Certains membres d’équipage du galion se sont établis dans la société mexicaine avec un succès remarquable. Le livre, Mélange de races dans l’histoire de l’Amérique latine de Magnus Morner, dans les archives de Mexico, contient une entrée sur le mariage d’un des Philippins les plus en vue avec un membre de la haute société mexicaine: « Don Bernardo, Marcos de Castro, chef indien et originaire de la Ville et de l’Archidiocèse de Manille dans les îles Philippines, et résidant maintenant à cette Cour… et Doña Maria Gertrudis Rojas, espagnole et originaire de cette ville, fille légitime de Don Jose et Dona Rosa Clara Montes… »

La note de bas de page de cette entrée est tout aussi révélatrice: « Dossier du Sagrario Metropolitano, Mexico: Livre des mariages d’espagnols, vol 41 (1810-1811); Livre des Avertissements de la couleur brisée, 1756-1757, 13 v. »

On trouve également dans les archives un récit sur un certain général Isidoro Montesdeoca qui serait d’origine philippine. Montesdeoca était un Lieutenant-gouverneur de Guerrero, l’État nommé d’après Vicente Guerrero qui est devenu président du Mexique après la guerre d’indépendance de l’Espagne.

Alors que le lien entre Philippins et Mexicains mérite d’être célébré, une ombre plane sur cette relation à l’ère du président Donald Trump. Trump a injustement diabolisé les Mexicains (il ne prend pas la peine de faire la distinction entre les Mexicains et les autres Latino-Américains), les qualifiant de violeurs, de criminels et de terroristes.
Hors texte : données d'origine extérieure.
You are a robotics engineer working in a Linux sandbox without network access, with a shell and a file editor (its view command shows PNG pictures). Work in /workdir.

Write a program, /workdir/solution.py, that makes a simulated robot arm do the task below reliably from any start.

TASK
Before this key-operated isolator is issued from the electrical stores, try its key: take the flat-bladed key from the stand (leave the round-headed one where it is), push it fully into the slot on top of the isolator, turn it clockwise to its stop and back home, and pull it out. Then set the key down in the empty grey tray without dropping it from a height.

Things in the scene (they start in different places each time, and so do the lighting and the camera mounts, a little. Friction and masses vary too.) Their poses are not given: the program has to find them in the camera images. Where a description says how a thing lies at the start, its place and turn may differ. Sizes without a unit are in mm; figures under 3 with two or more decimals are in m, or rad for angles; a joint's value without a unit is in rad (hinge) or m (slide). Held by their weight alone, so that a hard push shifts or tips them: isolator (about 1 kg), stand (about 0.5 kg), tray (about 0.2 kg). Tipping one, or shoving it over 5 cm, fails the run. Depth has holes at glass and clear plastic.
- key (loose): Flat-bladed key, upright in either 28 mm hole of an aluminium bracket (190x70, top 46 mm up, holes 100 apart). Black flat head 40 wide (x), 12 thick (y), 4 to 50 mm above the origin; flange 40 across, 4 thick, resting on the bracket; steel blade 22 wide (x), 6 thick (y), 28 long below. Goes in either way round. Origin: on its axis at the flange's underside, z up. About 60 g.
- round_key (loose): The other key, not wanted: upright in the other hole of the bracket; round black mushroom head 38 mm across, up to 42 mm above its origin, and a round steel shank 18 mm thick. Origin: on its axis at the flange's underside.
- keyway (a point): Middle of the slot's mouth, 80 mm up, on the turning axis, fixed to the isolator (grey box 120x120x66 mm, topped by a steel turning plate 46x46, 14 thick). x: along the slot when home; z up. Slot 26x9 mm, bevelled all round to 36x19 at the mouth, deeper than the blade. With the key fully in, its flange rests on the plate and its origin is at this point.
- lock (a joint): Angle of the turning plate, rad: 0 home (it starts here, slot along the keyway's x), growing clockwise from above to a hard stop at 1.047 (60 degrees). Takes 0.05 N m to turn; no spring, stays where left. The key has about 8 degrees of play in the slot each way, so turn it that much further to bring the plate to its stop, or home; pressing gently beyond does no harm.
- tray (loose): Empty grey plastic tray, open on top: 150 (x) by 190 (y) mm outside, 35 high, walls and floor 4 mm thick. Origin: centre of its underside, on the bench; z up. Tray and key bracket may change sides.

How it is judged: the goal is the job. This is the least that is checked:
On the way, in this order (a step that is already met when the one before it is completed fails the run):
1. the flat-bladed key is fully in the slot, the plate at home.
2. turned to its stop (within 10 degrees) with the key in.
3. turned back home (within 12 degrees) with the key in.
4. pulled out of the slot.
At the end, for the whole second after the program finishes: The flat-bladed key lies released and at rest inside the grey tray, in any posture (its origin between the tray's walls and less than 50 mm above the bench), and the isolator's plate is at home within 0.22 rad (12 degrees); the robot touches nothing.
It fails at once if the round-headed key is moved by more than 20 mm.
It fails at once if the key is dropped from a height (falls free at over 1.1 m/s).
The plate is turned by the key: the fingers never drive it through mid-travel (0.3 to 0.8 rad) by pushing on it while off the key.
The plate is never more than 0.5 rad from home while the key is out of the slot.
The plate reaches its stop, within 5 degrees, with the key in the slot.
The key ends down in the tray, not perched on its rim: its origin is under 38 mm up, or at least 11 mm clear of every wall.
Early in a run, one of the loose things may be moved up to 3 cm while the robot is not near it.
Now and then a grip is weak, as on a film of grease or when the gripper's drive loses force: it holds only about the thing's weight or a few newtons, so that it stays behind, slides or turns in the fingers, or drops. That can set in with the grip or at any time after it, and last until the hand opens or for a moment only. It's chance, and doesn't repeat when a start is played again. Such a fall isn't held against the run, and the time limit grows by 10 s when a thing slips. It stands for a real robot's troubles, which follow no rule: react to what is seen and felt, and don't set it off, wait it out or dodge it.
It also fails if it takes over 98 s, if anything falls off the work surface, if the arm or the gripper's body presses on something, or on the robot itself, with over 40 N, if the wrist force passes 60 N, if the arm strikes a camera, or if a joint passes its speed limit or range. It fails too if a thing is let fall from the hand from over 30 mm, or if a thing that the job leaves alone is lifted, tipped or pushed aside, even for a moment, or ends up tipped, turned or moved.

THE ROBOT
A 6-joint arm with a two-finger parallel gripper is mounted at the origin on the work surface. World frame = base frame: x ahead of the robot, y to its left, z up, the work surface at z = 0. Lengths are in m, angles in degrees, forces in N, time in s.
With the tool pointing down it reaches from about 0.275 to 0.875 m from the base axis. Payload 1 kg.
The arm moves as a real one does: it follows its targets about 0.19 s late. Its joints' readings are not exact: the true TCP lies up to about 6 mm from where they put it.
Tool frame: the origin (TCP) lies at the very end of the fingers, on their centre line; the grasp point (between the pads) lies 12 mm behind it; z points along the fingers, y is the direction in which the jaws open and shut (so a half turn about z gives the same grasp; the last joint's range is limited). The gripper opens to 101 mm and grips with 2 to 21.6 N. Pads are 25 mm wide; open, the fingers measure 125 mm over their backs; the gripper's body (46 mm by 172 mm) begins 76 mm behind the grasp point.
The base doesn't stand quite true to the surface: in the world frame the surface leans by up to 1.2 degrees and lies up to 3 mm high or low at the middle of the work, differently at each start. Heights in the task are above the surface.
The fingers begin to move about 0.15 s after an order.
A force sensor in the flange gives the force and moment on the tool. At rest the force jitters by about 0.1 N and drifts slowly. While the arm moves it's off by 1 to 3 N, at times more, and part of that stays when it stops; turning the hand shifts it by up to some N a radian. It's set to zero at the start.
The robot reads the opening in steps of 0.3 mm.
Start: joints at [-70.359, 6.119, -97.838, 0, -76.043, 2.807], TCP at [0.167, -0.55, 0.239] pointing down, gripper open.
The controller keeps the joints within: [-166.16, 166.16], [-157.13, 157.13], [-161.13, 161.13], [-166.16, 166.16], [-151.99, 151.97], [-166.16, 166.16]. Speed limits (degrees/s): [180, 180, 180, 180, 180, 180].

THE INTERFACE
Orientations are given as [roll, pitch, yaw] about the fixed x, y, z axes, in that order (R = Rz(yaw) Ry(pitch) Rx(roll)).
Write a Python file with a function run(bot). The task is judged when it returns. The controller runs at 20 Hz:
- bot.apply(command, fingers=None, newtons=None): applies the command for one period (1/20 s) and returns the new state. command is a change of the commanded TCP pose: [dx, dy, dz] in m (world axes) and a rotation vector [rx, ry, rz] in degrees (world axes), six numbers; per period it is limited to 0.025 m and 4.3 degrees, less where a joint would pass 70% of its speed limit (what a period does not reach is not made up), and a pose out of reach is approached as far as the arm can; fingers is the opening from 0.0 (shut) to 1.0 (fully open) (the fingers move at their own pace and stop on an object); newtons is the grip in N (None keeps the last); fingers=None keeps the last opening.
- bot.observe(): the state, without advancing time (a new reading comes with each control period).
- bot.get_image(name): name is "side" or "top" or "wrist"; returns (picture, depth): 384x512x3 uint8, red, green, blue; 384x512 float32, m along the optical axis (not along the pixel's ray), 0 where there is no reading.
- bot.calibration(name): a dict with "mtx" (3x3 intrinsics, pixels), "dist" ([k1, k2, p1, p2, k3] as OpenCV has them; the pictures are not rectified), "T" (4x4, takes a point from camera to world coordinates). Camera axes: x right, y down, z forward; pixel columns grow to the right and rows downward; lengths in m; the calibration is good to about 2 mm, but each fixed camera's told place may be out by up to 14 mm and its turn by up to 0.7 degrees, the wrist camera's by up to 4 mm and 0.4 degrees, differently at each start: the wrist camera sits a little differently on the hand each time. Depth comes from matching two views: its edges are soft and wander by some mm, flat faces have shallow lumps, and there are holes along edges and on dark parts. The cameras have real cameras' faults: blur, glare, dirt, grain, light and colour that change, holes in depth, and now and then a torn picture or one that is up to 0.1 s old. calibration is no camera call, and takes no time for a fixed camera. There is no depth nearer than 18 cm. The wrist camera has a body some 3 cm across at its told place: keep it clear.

J’espère que mes camarades Pinoys n’utiliseront pas cette diabolisation comme une raison pour se distancier de nos frères mexicains et latino-américains. L’ère Trump n’est qu’un phénomène éphémère et ne sera bientôt plus qu’un mauvais souvenir, tandis que nos liens avec le Mexique, qui ont duré des centaines d’années, dureront encore des siècles.